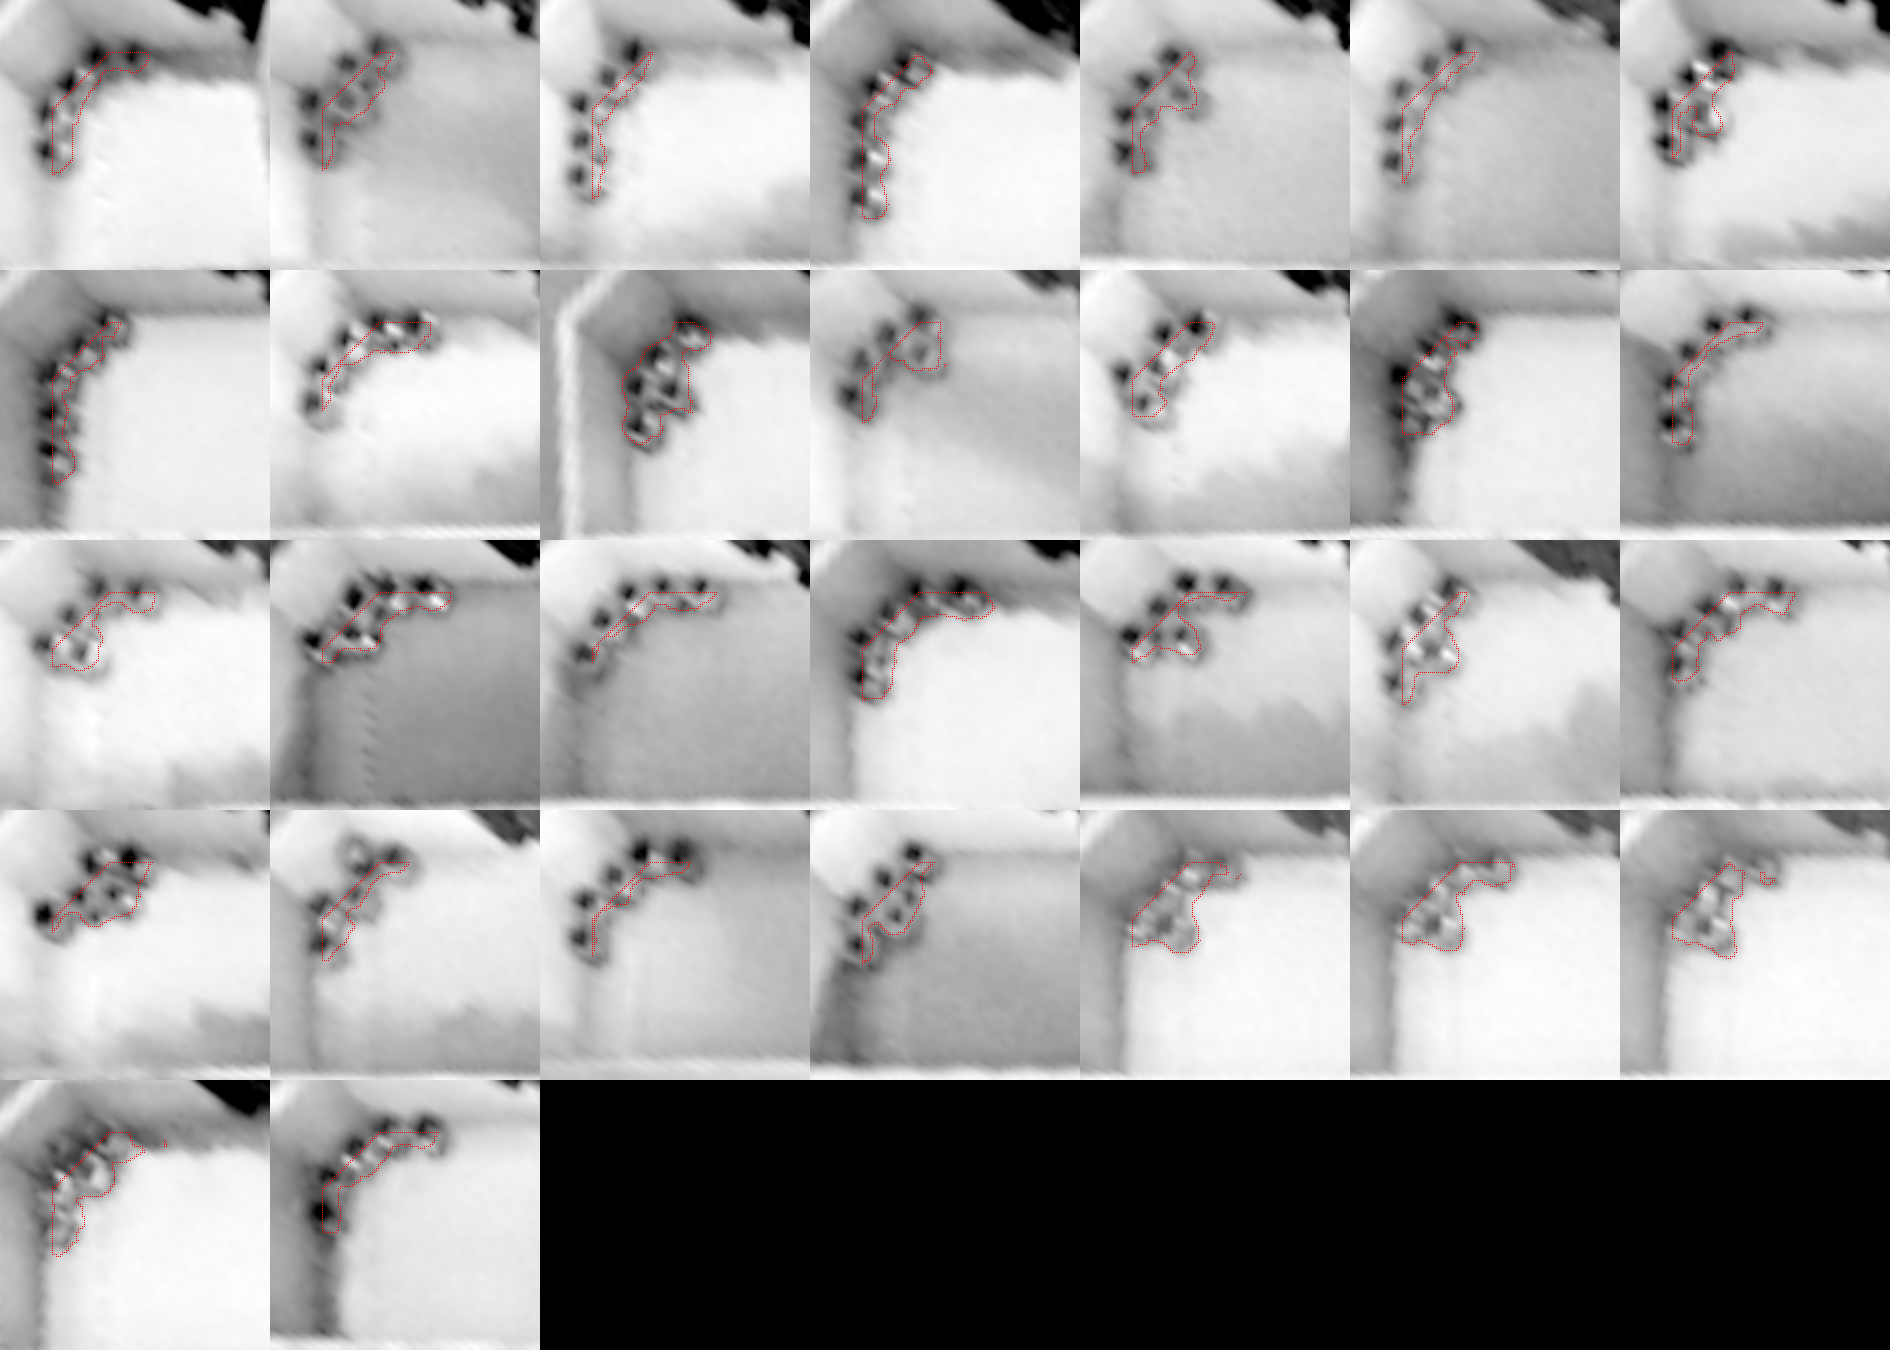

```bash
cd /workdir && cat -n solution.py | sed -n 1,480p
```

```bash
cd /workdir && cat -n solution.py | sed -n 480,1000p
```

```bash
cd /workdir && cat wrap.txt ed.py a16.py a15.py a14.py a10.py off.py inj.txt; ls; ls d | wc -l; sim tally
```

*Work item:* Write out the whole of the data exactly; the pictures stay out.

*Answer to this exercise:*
```bash
cd /workdir && cat -n solution.py | sed -n 1,480p
```

```bash
cd /workdir && cat -n solution.py | sed -n 480,1000p
```

```bash
cd /workdir && cat wrap.txt ed.py a16.py a15.py a14.py a10.py off.py inj.txt; ls; ls d | wc -l; sim tally
```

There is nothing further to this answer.